The results were impressive: Overall on the five streets, crashes went down by 22% and injuries decreased by 18%. While most individuals reduced their driving speeds by just a few miles per hour, there were significant reductions in high-end speeds -- which are most dangerous -- and significant reductions in the numbers of crashes and, specifically, in injury crashes. Analysis shows a 54% decline in the number of people traveling at more than 40mph.

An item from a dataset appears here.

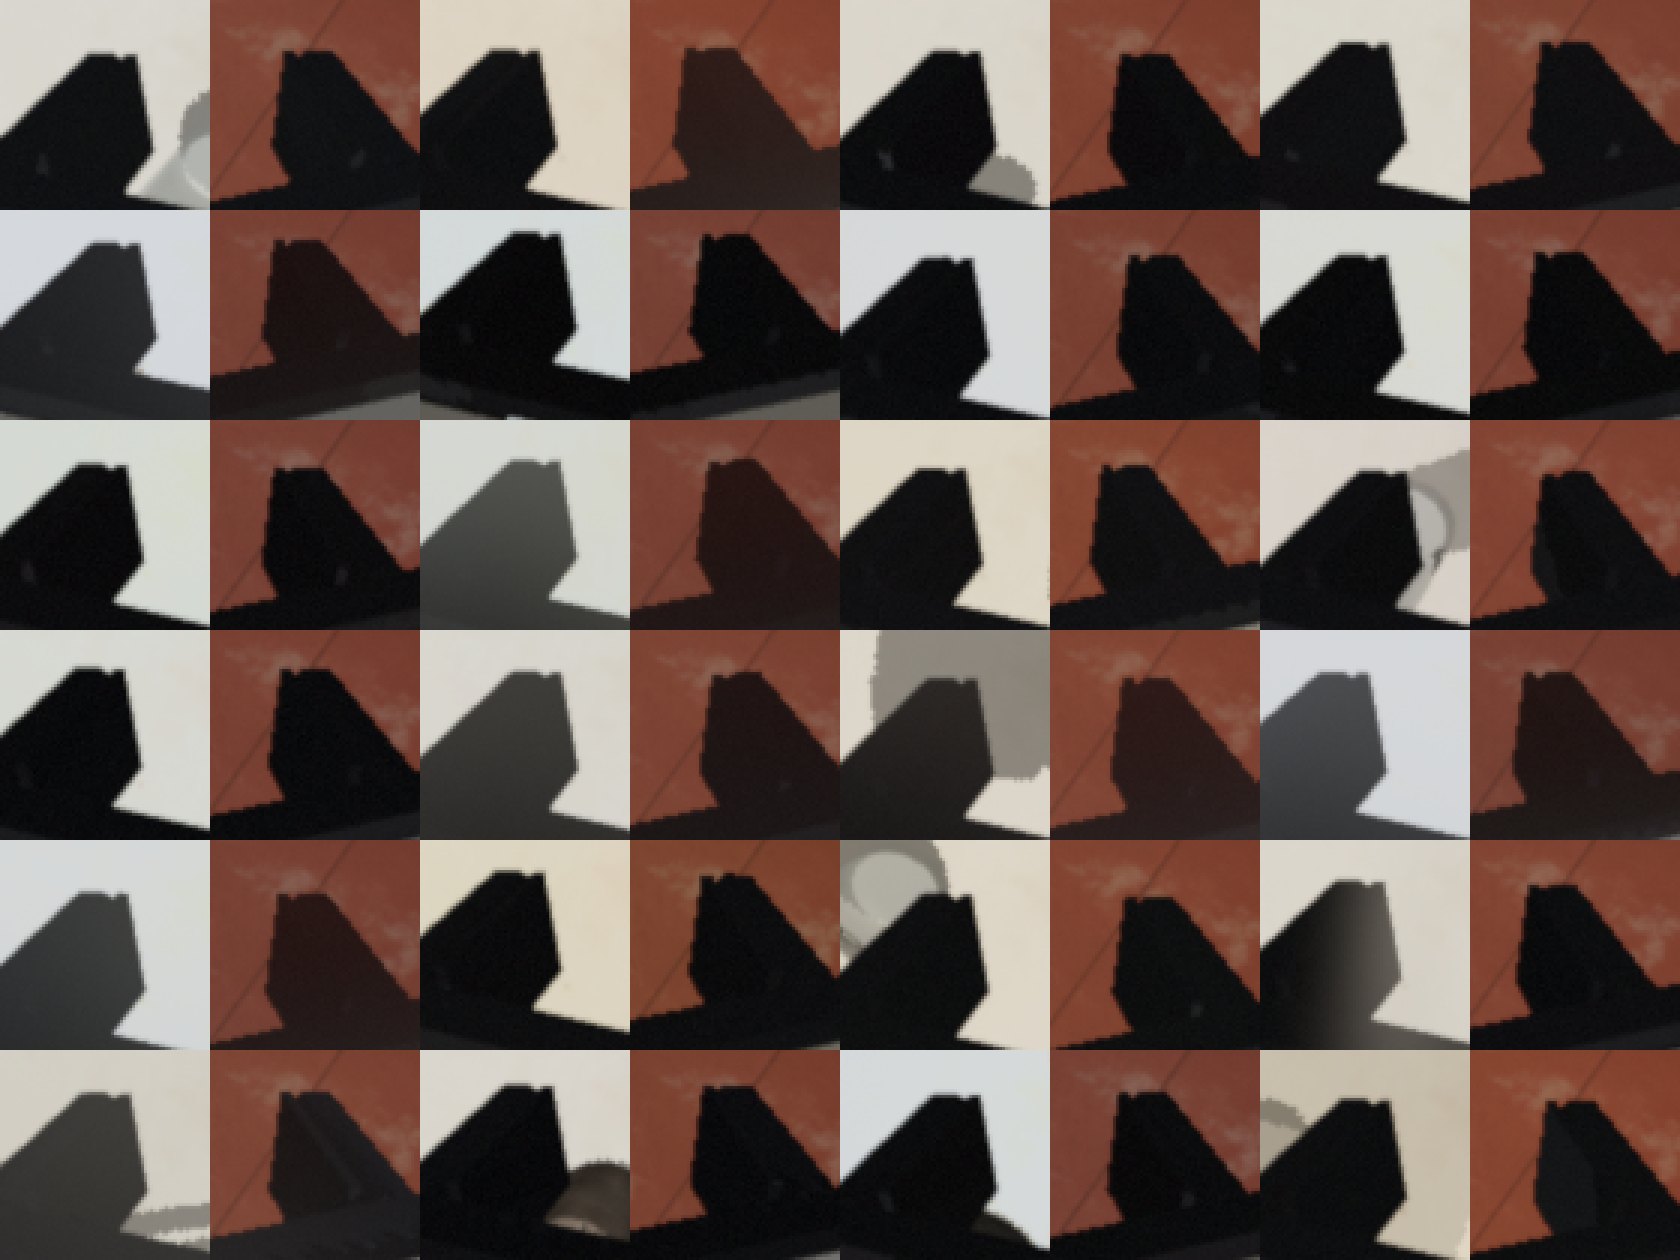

These experiences of improved safety led the Seattle DOT and decisionmakers to commit to a citywide speed reduction to 25 mph on the remaining 75% of their arterial network. “What we’re seeing right now is that just signage alone, in these cases, made a pretty big impact,” Topol said, pointing to increased awareness of the speed limit and demonstrably reduced speeds and collisions.

Does Sign Density Matter?

Another round of changes showed additional important results. Seattle DOT made changes on two streets located close together. On the first, Greenwood Ave., a commercial corridor, speeds were lowered from 30mph to 25mph and speed limits signs were increased from every 1-t0-1.5miles to ¼-mile spacing. Speeds were effectively reduced by an average of 7%.

On a nearby second corridor, 20th Avenue, a quieter arterial/collector, they took a more traditional engineering approach, setting the speed limit at the "85th percentile"  -- an approach common in many places and increasingly questioned and criticized for prioritizing speed over safety. Here, the 85% speed was 30mph; the only change made was increasing the spacing of the speed limits signs were from every 1-t0-1.5miles to ¼-mile spacing, as on Greenwood Ave. In the case of 20th Ave., though, actual travel speeds increased by an average of 4.5-5%.

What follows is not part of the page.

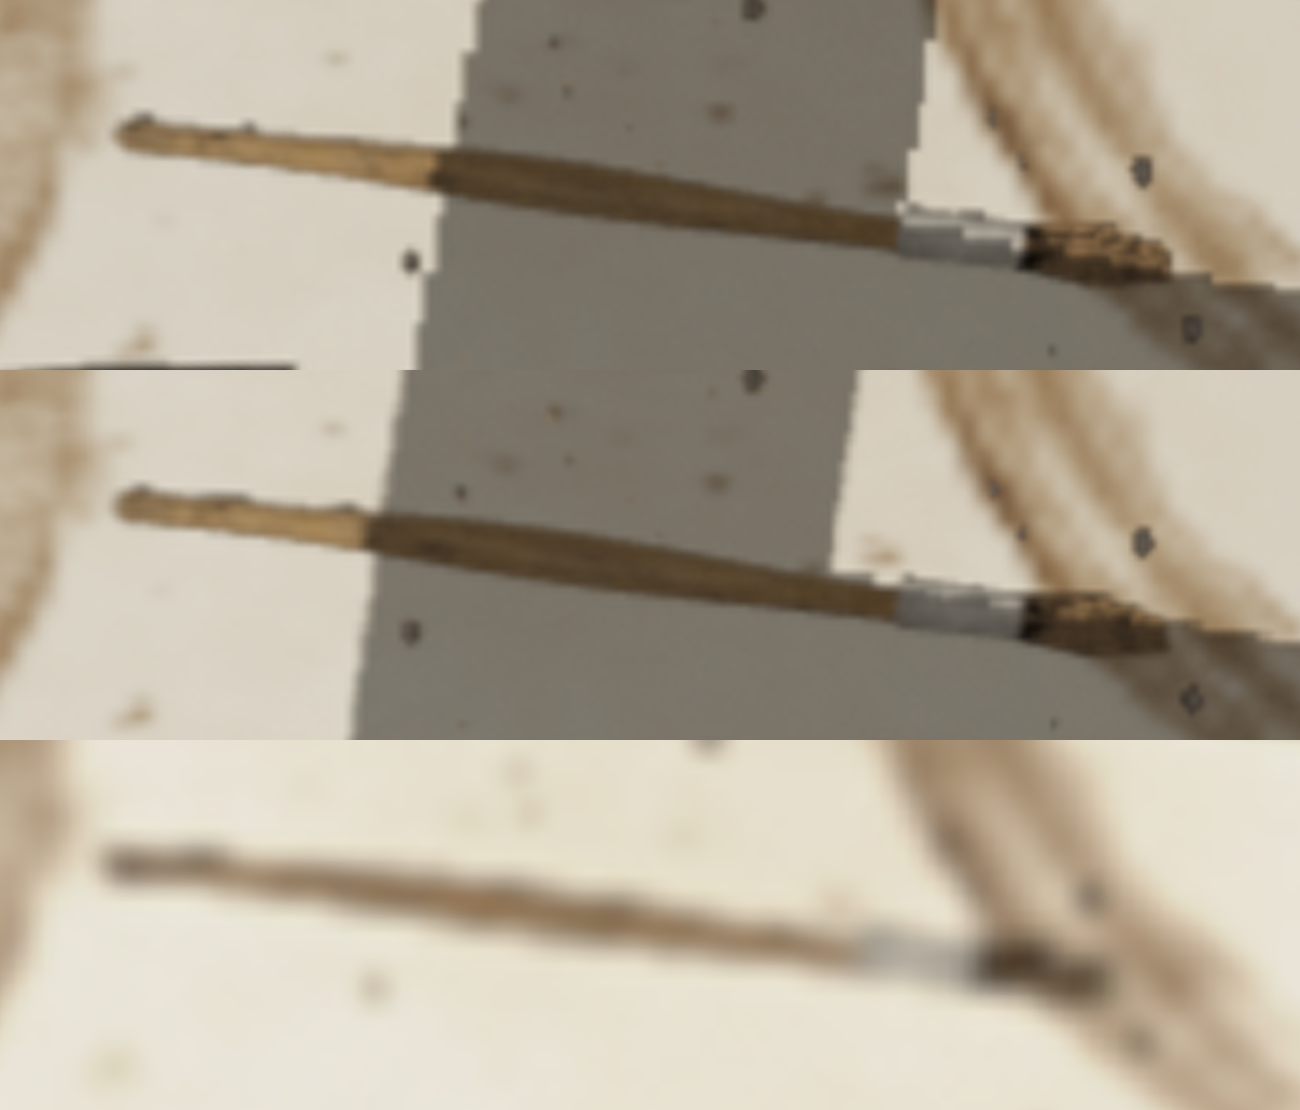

Topol says the act of increasing sign density along with lowering the speed limit had a real impact on messaging to drivers to slow down, having better safety results. Does this mean that other changes are not important to manage speed, such as street design changes and more promotion, etc? No, says Topol, but it can be an important early step because of its cost-effectiveness. He estimates the cost of lowering speeds to be $4,000-5,000 per mile and something crews can implement quickly versus deeper-dive design changes that may cost 30-times as much and take far longer to implement. This is especially urgent to stem pedestrian  injury collisions, which are more common and serious on arterials.

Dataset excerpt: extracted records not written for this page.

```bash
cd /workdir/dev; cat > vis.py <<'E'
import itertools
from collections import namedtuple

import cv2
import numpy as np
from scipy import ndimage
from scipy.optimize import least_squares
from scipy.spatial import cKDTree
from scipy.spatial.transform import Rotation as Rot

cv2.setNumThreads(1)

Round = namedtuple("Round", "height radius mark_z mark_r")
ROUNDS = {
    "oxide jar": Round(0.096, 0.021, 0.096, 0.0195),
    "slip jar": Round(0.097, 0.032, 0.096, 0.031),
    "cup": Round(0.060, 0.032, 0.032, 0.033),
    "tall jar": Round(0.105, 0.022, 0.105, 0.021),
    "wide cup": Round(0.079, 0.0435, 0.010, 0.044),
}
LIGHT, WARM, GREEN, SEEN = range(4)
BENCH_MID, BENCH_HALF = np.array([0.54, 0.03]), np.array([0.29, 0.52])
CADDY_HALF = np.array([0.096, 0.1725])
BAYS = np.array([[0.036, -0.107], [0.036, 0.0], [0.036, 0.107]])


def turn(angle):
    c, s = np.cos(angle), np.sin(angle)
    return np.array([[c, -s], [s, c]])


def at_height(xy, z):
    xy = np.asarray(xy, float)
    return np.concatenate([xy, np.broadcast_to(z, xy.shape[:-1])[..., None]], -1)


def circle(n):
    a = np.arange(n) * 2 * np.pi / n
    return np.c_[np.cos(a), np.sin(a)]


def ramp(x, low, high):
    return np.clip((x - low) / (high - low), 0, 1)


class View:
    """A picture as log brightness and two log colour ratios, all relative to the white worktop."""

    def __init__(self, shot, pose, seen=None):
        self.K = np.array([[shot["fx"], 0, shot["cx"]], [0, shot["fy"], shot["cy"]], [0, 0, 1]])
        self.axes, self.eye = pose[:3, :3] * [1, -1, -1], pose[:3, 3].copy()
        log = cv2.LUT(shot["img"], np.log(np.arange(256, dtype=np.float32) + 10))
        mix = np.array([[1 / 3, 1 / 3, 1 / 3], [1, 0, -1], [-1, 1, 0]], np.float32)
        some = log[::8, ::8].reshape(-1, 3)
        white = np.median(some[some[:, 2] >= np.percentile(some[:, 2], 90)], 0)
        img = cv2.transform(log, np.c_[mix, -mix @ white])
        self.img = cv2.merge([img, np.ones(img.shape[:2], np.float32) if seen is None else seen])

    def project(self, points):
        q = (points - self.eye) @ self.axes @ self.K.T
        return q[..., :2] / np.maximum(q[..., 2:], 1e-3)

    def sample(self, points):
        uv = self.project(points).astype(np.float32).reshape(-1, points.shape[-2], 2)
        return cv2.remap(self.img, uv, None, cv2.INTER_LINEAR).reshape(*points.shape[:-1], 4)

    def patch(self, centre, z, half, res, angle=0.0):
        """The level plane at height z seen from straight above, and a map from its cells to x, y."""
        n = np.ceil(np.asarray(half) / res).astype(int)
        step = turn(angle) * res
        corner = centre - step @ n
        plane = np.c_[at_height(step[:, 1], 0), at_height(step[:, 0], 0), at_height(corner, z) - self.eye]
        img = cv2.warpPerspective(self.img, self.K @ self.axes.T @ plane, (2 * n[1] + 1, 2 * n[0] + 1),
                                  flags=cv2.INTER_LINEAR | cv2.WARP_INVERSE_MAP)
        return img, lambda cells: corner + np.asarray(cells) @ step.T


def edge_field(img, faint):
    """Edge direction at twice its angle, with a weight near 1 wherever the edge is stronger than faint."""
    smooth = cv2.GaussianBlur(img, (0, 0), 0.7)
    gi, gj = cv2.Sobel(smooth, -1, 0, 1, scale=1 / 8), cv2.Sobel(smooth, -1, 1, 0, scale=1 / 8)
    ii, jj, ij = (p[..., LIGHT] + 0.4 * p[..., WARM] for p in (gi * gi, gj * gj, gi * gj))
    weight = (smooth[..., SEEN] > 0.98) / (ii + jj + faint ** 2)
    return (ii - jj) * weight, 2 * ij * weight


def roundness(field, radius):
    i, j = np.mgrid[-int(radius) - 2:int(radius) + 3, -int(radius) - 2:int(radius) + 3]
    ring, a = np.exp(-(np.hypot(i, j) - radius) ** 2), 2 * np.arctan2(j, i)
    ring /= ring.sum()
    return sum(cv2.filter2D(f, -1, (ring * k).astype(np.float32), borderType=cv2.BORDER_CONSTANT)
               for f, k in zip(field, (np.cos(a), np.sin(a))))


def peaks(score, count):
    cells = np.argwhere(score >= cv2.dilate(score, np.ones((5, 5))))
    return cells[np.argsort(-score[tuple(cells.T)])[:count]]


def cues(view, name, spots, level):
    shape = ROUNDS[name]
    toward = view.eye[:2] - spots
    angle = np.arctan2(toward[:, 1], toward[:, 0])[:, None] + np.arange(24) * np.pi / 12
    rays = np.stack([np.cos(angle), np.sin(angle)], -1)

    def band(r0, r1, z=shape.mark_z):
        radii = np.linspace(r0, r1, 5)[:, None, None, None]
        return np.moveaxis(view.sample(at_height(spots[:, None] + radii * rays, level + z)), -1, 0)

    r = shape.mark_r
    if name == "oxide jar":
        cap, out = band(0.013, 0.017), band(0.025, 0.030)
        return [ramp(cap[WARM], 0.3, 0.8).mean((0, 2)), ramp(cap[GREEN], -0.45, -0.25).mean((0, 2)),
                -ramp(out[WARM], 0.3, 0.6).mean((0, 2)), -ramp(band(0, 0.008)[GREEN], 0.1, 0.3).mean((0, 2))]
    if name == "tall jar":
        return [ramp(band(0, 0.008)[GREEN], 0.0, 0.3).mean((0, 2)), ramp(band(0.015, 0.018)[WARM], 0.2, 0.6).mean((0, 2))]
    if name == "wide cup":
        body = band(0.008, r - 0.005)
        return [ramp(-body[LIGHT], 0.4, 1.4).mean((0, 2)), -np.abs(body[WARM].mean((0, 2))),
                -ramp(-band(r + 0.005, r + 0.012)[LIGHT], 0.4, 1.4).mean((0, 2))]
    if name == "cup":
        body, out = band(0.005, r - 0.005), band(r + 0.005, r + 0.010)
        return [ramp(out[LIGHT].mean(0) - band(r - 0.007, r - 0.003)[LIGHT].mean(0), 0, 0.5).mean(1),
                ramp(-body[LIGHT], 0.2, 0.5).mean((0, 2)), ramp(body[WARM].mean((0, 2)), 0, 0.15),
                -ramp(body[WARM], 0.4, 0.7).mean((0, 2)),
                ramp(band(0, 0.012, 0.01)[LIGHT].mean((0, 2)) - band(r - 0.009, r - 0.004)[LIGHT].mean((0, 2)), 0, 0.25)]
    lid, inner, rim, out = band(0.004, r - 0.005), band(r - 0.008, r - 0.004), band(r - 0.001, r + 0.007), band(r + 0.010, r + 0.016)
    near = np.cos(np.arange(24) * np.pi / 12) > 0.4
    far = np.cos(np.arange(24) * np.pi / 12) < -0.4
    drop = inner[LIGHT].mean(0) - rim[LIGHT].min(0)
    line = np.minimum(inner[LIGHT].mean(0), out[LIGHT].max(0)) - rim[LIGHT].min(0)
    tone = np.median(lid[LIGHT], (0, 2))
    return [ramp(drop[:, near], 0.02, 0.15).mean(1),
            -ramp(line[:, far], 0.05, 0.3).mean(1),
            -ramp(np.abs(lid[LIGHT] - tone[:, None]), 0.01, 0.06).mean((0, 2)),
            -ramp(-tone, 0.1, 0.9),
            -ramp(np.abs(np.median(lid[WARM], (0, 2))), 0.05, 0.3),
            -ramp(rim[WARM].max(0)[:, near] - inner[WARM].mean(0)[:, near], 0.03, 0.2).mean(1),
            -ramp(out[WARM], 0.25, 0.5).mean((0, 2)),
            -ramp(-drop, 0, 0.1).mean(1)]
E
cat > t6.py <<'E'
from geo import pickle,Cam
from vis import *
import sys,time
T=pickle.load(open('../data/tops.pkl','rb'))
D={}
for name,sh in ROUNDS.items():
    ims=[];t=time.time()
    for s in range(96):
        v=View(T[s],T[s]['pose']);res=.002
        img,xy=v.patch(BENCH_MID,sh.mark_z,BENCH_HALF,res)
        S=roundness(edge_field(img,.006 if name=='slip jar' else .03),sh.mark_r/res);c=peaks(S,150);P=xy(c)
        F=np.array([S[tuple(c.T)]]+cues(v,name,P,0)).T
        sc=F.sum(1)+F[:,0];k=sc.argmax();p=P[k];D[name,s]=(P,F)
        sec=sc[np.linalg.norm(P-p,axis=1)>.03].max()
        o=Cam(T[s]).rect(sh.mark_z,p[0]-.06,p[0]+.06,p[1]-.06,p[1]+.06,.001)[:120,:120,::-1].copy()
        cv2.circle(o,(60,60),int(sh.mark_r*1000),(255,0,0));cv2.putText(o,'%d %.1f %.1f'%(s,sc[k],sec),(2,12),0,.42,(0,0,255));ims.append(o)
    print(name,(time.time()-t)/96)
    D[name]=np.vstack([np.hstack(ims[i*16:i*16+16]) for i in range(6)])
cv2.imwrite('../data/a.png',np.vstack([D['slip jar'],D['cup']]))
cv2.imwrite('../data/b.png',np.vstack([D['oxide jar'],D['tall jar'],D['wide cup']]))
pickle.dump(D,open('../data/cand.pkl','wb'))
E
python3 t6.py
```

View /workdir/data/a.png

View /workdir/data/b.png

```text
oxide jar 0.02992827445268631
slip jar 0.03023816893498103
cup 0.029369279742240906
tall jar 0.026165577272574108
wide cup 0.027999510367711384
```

Topol calls lowering speed limits the “most cost-effective thing we can do as a city for safety right now.” He estimates their citywide speed-lowering program will cost just over $1.5M, the cost of a few traffic signals or design changes.

Does it need to take a long time to make these safety changes by lowering speeds? No. In just about five years, Seattle will go from having virtually no arterial streets that were 25mph or less to a city where 90% of the arterials are are at those lower, safer levels.

Benefits of Being Proactive vs Reactive

“Speed limits are a great proactive and systemic solution,” Topol explained. A core principle of Vision Zero is to move from being simply reactive to past problems, as most cities are, to become more predictive and proactive to prevent future problems. Why is this so important? In Seattle, analysis showed that 65% of fatal crashes occurred at locations with no serious or fatal crashes for the prior 10 years. “So, if we’re being reactionary [waiting for 'hot spots' before taking action]...we’re always going to be chasing our tail and we’re never going to get to zero,” explained Topol.

He emphasized that real change happens by putting safety at the forefront of the work, including the way we talk about safety within the transportation agency and other city departments and with the public. “What does it mean,” he asked, “to create a culture of safety around these types of projects? They don’t exist in a bubble. It takes a lot of change. They take a lot of conversations, with the public and with all of your other teams and co-workers and people who approve this work.”

Whenever engaging with the public, Topol suggests always leading with discussions of safety. This means not just using safety as a buzzword but rather to invest in proven treatments and showcase examples from peer cities. It also means measuring changes, sharing data transparently, and understanding and acknowledging the inevitable tradeoffs.

And give the public a megaphone, he suggests. By amplifying the public’s voice and desire for safety, as well as lifting up advocates’ work, you build stronger community support overall. Topol referenced Seattle’s popular “20 is Plenty” signs, which they give free to the public as a way to lift up community voice for change. [Interested in borrowing Seattle’s excellent yard signage template to support your speed management work? They’re happy to share. Check it out.]

He also advises working with the mayor and city councilmembers to keep safety at the focus of their conversations and decisionmaking about transportation issues. At the same time, it is important to foster a culture of safety within the city’s own organizations, which he says includes consistently leading with safety and data; engaging and asking tough questions; understanding people’s concerns; and challenging assumptions, even, sometimes, your own and those of your colleagues.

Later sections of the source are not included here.